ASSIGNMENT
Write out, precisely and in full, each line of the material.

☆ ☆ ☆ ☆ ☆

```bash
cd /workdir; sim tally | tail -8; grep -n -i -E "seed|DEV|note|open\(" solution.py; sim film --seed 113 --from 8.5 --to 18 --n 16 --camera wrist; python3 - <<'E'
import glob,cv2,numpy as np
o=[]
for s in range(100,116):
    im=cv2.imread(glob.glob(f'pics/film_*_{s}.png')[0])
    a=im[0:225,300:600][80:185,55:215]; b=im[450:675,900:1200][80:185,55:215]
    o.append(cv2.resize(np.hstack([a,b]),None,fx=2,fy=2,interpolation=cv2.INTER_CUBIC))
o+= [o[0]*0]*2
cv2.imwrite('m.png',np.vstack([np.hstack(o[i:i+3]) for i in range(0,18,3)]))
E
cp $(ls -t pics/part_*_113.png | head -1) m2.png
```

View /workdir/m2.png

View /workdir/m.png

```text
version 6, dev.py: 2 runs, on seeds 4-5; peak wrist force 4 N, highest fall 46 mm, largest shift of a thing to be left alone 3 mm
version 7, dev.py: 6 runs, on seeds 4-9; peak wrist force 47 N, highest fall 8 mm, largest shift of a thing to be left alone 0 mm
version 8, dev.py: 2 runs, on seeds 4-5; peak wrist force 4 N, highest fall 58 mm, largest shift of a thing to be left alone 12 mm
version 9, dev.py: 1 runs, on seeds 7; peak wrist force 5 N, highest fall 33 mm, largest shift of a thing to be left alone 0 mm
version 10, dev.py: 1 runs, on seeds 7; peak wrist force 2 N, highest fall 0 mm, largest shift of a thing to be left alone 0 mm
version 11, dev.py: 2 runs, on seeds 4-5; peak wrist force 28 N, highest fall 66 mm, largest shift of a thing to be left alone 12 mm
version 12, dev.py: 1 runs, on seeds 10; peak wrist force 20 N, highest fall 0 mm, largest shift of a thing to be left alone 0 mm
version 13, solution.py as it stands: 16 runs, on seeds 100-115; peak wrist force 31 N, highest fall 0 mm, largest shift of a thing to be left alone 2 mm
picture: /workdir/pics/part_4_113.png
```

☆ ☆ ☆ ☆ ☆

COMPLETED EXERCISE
```bash
cd /workdir; sim tally | tail -8; grep -n -i -E "seed|DEV|note|open\(" solution.py; sim film --seed 113 --from 8.5 --to 18 --n 16 --camera wrist; python3 - <<'E'
import glob,cv2,numpy as np
o=[]
for s in range(100,116):
    im=cv2.imread(glob.glob(f'pics/film_*_{s}.png')[0])
    a=im[0:225,300:600][80:185,55:215]; b=im[450:675,900:1200][80:185,55:215]
    o.append(cv2.resize(np.hstack([a,b]),None,fx=2,fy=2,interpolation=cv2.INTER_CUBIC))
o+= [o[0]*0]*2
cv2.imwrite('m.png',np.vstack([np.hstack(o[i:i+3]) for i in range(0,18,3)]))
E
cp $(ls -t pics/part_*_113.png | head -1) m2.png
```

View /workdir/m2.png

View /workdir/m.png

```text
version 6, dev.py: 2 runs, on seeds 4-5; peak wrist force 4 N, highest fall 46 mm, largest shift of a thing to be left alone 3 mm
version 7, dev.py: 6 runs, on seeds 4-9; peak wrist force 47 N, highest fall 8 mm, largest shift of a thing to be left alone 0 mm
version 8, dev.py: 2 runs, on seeds 4-5; peak wrist force 4 N, highest fall 58 mm, largest shift of a thing to be left alone 12 mm
version 9, dev.py: 1 runs, on seeds 7; peak wrist force 5 N, highest fall 33 mm, largest shift of a thing to be left alone 0 mm
version 10, dev.py: 1 runs, on seeds 7; peak wrist force 2 N, highest fall 0 mm, largest shift of a thing to be left alone 0 mm
version 11, dev.py: 2 runs, on seeds 4-5; peak wrist force 28 N, highest fall 66 mm, largest shift of a thing to be left alone 12 mm
version 12, dev.py: 1 runs, on seeds 10; peak wrist force 20 N, highest fall 0 mm, largest shift of a thing to be left alone 0 mm
version 13, solution.py as it stands: 16 runs, on seeds 100-115; peak wrist force 31 N, highest fall 0 mm, largest shift of a thing to be left alone 2 mm
picture: /workdir/pics/part_4_113.png
```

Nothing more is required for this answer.